The genetics of focal hyperinsulinism

"Charlie has inherited two different copies of the ABCC8 gene - one normal copy and one faulty copy.

"Throughout most cells in his body and even through the majority of his pancreas the normal copy has been able to produce working potassium ion channels. However, in the cells within the focal region there has been a deletion of part of the maternal chromosome. This section of the chromosome contained the only working copy of the gene and caused the cells to constantly produced insulin.

"Charlie’s first pancreatecomy removed 35% of his pancreas, but unfortunately a section of the focus remained and with it his dependence on IV sugars. Due to underlying bronchiolitis, he also spent a day in intensive care. Charlie’s early episodes of severe hypoglycaemia led to seizures. Luckily an EEG and an MRI scan showed no obvious physical damage and his dependence on anti-seizure drugs was temporary.

"Despite everything Charlie remained a happy and sociable baby. All family members maintained regular and welcome visits."

Charlie’s second PET scan at University College Hospital

"In November, Charlie became the first baby to undergo an 18F dopa PET scan at University College Hospital. This was all thanks to a new relationship forged between Charlie’s Uncle Dave at UCL and the GOSH endocrine team. On 6th December Charlie underwent his second pancreatectomy. A further 15% was removed and with it the focus. His sugar requirements dropped immediately.

"Although he needed a post-surgical blood transfusion, this was a wonderful day.

"No longer dependent on TPN, Charlie could be moved around in his pram for the first time.

"Charlie managed to get a femoral line infection soon after surgery, but X-rays and blood tests showed he was soon clear of infection and well on the way to recovery.

"Charlie and mummy moved into a room in order to encourage feeding. At last the Hickman line is removed."

Christmas celebrations

"Both Charlie and Owen make it home for Christmas."

Leaving Great Ormond Street Hospital 17th December 2010 

"Charlie was discharged from hospital 11 days after his 2nd pancreatectomy, age 3 months 5 days.

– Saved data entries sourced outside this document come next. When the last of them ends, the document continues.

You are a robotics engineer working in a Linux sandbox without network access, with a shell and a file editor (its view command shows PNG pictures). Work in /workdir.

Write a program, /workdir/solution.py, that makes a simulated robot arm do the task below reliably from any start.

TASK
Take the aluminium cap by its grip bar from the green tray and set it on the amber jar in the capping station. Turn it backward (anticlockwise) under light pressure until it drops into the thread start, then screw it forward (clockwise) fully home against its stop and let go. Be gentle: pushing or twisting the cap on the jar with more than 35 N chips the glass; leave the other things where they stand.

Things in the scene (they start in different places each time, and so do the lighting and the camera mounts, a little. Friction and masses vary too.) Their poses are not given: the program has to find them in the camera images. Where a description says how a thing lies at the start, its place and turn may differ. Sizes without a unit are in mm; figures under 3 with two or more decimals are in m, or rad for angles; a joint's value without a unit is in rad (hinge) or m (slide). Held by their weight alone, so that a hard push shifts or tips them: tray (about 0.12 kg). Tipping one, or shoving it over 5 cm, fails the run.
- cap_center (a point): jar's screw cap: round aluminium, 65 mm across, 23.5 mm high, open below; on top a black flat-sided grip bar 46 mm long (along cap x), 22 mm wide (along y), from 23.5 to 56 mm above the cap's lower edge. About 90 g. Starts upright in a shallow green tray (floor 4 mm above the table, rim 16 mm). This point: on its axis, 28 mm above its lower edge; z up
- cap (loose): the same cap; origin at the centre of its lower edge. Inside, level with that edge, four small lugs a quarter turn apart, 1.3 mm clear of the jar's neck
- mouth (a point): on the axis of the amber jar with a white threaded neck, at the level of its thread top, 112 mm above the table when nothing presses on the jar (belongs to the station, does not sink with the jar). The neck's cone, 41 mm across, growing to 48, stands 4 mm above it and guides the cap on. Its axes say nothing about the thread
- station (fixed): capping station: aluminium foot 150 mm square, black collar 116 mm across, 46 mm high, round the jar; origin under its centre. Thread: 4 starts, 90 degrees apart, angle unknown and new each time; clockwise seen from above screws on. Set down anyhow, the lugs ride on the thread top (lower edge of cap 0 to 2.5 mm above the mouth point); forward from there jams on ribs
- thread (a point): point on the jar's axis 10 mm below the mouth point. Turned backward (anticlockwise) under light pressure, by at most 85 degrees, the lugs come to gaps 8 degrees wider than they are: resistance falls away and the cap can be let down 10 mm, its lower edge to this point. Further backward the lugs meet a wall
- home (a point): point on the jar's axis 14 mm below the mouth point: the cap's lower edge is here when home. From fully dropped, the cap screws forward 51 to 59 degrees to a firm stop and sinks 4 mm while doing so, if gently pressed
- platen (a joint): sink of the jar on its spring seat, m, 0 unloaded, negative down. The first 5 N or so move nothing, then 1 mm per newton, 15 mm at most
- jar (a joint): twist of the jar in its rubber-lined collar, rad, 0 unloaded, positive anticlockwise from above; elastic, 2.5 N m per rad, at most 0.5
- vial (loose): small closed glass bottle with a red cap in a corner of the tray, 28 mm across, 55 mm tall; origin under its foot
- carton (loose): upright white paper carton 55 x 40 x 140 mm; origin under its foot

Two days before Abby’s second birthday and eight days before Christmas. A very special day for the whole family. 

"For many months after coming home Charlie had severe reflux and was 100 per cent NG tube fed.

"Nearly every feed was projectile vomited and Charlie showed no interest in food or milk. He spent many months surrounded by towels and we tried numerous bottles and feeding techniques, but to no avail.

"In March Charlie was diagnosed with cow’s milk protein intolerance. Six weeks after moving onto Neocate he stopped vomiting. Two weeks later he suddenly started to eat. In July, age 10 months, Charlie was eventually able to get all of his nutrition orally and the NG tube could be removed. Due to his reflux and ketotic hyperglycemia, Charlie continued to have regular hospital visits, however, he didn’t see any excuse not to enjoy them. 

"With thanks to everyone at Great Ormond Street Hospital who gave us our beautiful baby boy."